This time last year, I was in the middle of writing our cover story on Neil Young’s busy 2014. As I remember, my main problem was trying to work out how to fit everything in: two albums, solo and Crazy Horse tours, Pono, a new band, a new memoir…

Compared to such a dizzying amount of activity, until recently 2015 didn’t seem to be shaping up to be quite such an eventful year for Neil. Typically, however, the last month or so reminded us that Neil is capable of swift and dramatic twists, with his Rebel Content tour providing a series of wild and upredictable moments.

It seems barely a show has gone by where Young hasn’t pulled some stunning rarity from the archives – “Time Fades Away” for the first time in 12 years, “Here We Are In The Years†for the first time since 1976, “Alabama†for the second time since 1973, “Western Hero†for only the third time ever, “Vampire Blues” for the first time since March 1974…

In my experience, once Neil assembles a set list for a particular tour, he pretty much sticks to it. Yet on the Rebel Content tour the setlists have felt more digressive, as he drops in an “L.A.” or “Hippie Dream” seemingly out of the blue. I suspect the key to that might be Promise Of The Real themselves; or at least, Lukas and Micah Nelson.

When I spoke to Lukas Nelson for my cover story last year, he outlined the nature of his and his brother’s relationship with Neil: “I guess I’ve known him for most of my life. Let’s see, Farm Aid started in 1985, and Dad did the first Farm Aid and Neil was a part of it, and so I think I met Neil… I was born in ’88, and I’ve been to most Farm Aids since then, I’ve only missed a couple. So I’ve known Neil for a long time. My whole life, really.”

Presumably, the closeness of that relationship – “He’s always just been Uncle Neil,” Nelson told me – allows for a different vibe between Neil and his young cohorts. That Promise Of The Real have none of the extensive studio history as, say, Crazy Horse presumably encourages license to wander through the catalogue without restrictions. Neil rarely takes a backing band in a new stylistic direction, preferring instead to change bands in order to change styles. Yet during their 29 shows with Neil, Promise Of The Real have played Crazy Horse songs, Stray Gators songs, Buffalo Springfield songs…

As ever, we can speculate wildly about what all this means or where it’s going. To add to the fun, of course, came last week’s news that Neil’s next archive album would be the Bluenote Cafe tour from 1988… Where does that fit into all this, you might wonder…

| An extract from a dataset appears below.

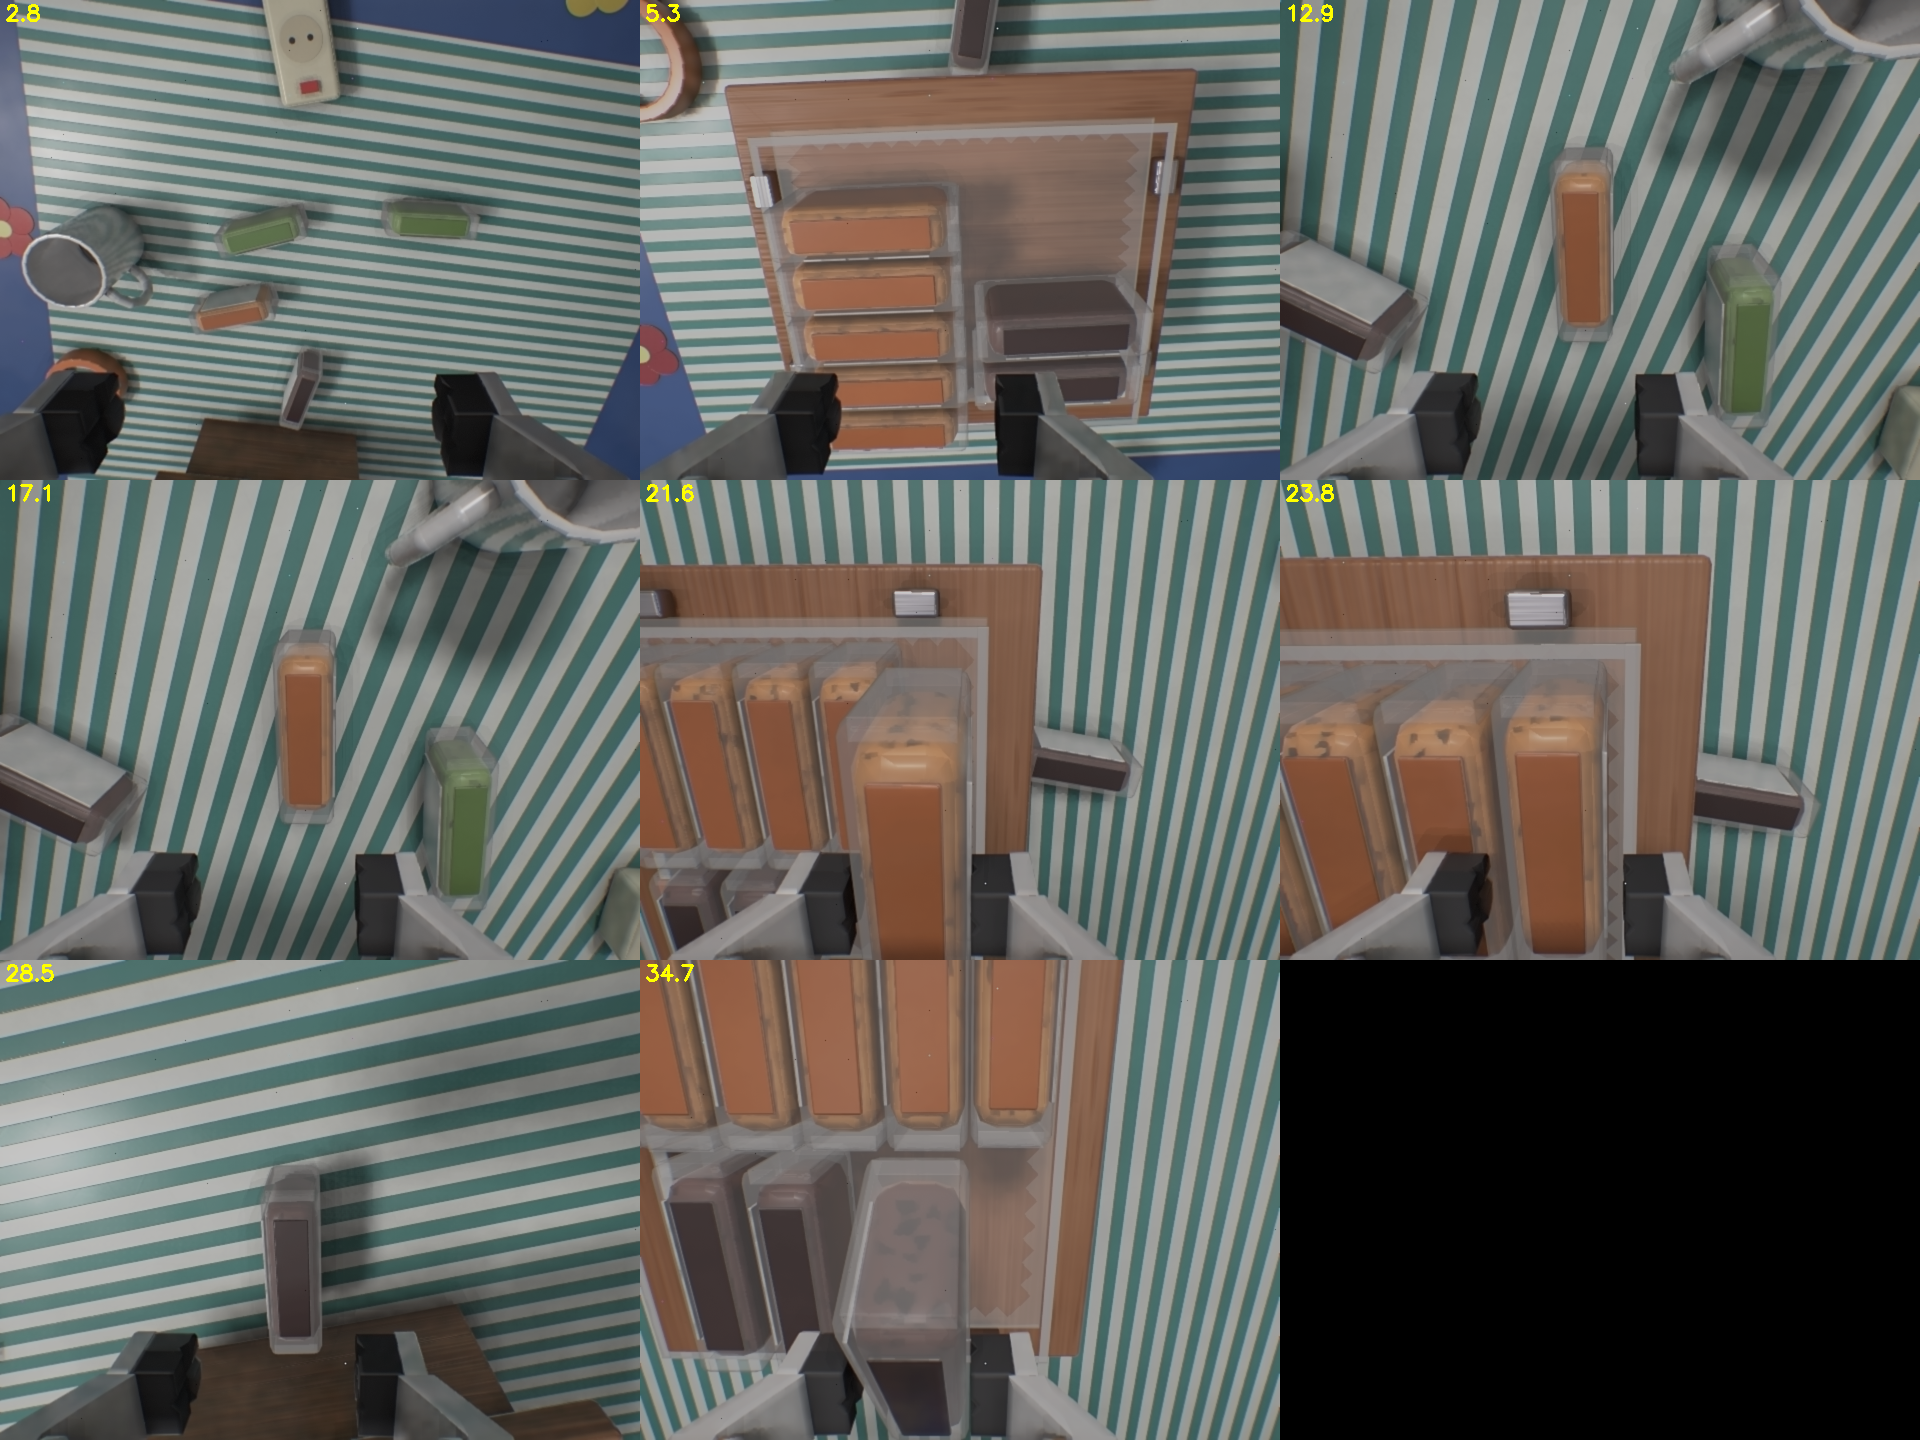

Anyway, just below you’ll find 10 great clips of Neil and Promise Of The Real playing some of these rarities from the Rebel Content tour. At this point, I should thank Mark Golley, our friendly Neil fan, for his help pulling these together.

Meanwhile, if you’ve not already got a copy of the current issue of Uncut – Rod Stewart, Joanna Newsom, Julian Cope, Otis Redding, John Grant, The Doors, Harmonia, Linda Ronstadt and more – it’s still in the shops or available to buy digitally by clicking here. We’ll be back this time next week to unveil our December 2015 issue…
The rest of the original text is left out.